映画技法|16ミリフィルムの質感と特殊メイクがもたらす静かな臨場感
『顔を捨てた男』は、映像と音響を駆使した丁寧な演出によって、物語のテーマを静かに際立たせています。とりわけ注目されるのが、セバスチャン・スタン演じるエドワードの特殊メイクです。メイクアップアーティストのマイク・マリーノが手がけたこの造形は、単なる外見の変化ではなく、エドワードの自己認識や社会との関係を視覚的に表現する要素となっています。スタンはメイクによる視界の制限や身体的な違和感を演技に活かし、キャラクターの不安定な内面を繊細に描き出しています。
映像面では、全編16ミリフィルムによる撮影が選ばれています。粒子の粗い画質と落ち着いた色調が、物語全体にわずかな不穏さと曖昧な現実感をもたらしています。エドワードの住む薄暗いアパート、ガイとして生活する無機質なロフト、そしてオズワルドとイングリッドが改装した温かみのある空間といった場所の描写は、それぞれの心理状態を反映しており、空間を通じて登場人物の変化を感じさせる工夫がなされています。
音楽の使い方も控えめながら印象的です。作曲家ウンベルト・スメリッリによるスコアは、ジャズやノワールの要素を取り入れ、場面に静かな緊張感を加えています。選曲も的確で、たとえばルー・リードの『With You』が流れるシーンでは、ガイの感情が微妙に揺れる瞬間を音楽がさりげなく支えています。これらの技法は、過剰にドラマチックになることなく、観客が物語に自然に引き込まれるための繊細な土台となっています。
まとめ|変化の本質を問う静かな寓話
『顔を捨てた男』は、ルッキズムやアイデンティティといった現代的なテーマを扱いながらも、決して説教臭くなることなく、登場人物の内面や関係性を丁寧に描くことで観客の感情に自然に訴えかけてきます。
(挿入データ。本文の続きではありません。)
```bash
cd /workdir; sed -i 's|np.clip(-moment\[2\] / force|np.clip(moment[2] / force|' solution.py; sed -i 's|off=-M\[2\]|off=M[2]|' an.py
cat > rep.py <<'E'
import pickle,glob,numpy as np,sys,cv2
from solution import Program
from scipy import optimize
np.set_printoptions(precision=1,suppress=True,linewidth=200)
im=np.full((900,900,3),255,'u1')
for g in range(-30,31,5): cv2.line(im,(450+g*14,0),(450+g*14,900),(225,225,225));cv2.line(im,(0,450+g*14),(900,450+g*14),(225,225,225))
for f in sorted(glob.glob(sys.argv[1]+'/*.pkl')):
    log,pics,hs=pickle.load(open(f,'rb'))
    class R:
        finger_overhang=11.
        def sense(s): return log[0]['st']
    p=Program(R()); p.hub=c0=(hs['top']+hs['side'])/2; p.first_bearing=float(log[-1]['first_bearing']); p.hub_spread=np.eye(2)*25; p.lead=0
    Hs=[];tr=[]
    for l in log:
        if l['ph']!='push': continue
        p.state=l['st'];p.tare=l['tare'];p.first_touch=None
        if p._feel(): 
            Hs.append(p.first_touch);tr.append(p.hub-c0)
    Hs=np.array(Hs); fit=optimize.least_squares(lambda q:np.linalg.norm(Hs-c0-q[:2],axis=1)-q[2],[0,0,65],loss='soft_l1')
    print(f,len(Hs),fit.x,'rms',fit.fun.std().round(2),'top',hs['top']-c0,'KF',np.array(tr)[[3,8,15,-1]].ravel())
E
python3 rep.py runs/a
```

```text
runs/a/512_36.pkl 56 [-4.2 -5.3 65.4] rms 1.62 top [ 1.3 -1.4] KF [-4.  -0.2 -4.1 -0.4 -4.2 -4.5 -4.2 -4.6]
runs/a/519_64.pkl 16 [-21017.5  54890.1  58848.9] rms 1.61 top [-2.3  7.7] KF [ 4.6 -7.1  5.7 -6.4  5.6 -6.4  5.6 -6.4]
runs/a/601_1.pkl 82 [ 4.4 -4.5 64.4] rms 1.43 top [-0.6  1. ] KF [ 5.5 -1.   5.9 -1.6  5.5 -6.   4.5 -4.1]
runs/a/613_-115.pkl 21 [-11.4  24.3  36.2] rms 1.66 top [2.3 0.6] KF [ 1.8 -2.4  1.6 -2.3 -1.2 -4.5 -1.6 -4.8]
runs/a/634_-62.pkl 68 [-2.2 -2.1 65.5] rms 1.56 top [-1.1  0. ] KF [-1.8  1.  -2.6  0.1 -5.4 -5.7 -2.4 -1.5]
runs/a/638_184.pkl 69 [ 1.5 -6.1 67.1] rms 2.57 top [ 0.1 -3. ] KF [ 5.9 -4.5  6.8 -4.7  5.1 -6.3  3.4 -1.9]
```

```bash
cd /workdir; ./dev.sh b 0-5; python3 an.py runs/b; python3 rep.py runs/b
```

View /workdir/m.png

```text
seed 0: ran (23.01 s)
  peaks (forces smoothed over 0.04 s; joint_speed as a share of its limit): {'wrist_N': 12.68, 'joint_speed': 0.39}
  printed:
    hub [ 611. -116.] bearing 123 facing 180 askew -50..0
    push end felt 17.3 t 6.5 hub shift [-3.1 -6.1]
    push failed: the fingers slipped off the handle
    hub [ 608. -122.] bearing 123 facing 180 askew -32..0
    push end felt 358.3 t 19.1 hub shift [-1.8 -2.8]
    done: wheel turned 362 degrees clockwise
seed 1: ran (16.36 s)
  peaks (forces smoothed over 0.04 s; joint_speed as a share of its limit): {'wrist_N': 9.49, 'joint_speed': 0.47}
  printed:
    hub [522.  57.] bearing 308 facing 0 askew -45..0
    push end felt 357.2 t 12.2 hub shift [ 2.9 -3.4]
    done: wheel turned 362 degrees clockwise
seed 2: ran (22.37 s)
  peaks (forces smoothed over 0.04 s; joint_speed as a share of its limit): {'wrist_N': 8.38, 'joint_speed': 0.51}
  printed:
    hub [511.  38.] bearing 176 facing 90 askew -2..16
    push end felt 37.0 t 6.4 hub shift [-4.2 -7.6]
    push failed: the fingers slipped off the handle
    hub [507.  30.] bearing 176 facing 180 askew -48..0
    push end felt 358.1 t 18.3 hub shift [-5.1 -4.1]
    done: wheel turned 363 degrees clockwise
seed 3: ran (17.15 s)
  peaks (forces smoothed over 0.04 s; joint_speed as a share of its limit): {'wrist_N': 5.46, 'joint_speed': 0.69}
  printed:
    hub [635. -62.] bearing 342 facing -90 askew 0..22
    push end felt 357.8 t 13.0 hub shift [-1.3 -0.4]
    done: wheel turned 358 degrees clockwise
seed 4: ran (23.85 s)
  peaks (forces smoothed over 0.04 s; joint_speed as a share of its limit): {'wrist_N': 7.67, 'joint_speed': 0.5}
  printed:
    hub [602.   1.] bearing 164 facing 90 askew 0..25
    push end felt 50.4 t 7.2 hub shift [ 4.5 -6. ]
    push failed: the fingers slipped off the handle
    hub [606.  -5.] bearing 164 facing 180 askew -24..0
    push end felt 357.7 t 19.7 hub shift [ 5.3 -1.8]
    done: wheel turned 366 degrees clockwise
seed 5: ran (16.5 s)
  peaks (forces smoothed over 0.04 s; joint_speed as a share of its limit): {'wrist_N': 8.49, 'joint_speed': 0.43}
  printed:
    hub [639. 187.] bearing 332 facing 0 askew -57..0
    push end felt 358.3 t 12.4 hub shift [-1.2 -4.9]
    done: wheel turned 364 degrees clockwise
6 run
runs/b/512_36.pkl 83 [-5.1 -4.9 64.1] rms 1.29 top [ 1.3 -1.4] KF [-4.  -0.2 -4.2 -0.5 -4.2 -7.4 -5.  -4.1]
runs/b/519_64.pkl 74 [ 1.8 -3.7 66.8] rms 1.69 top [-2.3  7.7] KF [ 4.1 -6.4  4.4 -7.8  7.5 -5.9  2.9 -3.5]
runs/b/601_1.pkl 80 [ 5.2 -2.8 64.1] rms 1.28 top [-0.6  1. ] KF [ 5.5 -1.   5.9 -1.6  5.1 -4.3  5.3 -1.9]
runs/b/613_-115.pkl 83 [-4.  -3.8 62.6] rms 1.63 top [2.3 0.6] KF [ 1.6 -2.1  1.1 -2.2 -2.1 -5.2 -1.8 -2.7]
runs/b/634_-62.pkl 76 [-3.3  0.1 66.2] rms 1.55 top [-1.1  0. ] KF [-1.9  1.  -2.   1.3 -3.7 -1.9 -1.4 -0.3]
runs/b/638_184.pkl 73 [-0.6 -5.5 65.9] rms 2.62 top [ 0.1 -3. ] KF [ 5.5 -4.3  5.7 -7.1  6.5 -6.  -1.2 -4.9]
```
エドワード/ガイとオズワルドの対比、イングリッドの物語創造者としての立ち位置、そしてそれぞれが象徴する社会の見えにくい価値観が、静かに、しかし確実に観る者に問いを投げかけます。それは「外見を変えれば幸せになれるのか?」という単純な問いにとどまらず、「本当に変わるべきものは何か?」という根源的なテーマに踏み込んでいます。
アーロン・シンバーグ監督は、16ミリフィルムの映像や緻密な美術・音楽演出を駆使して、観客をリアルとフィクションのあわいへと誘います。エドワードが「ガイ」として再構築しようとした自己は、本当に自分だったのか。誰もが他者の視線と評価の中で自らを形作ろうとするこの時代に、本作は「変化」という行為の本質を静かに見つめ直す映画として深い余韻を残します。見る者にとって、それは自らの内面と向き合うきっかけとなるかもしれません。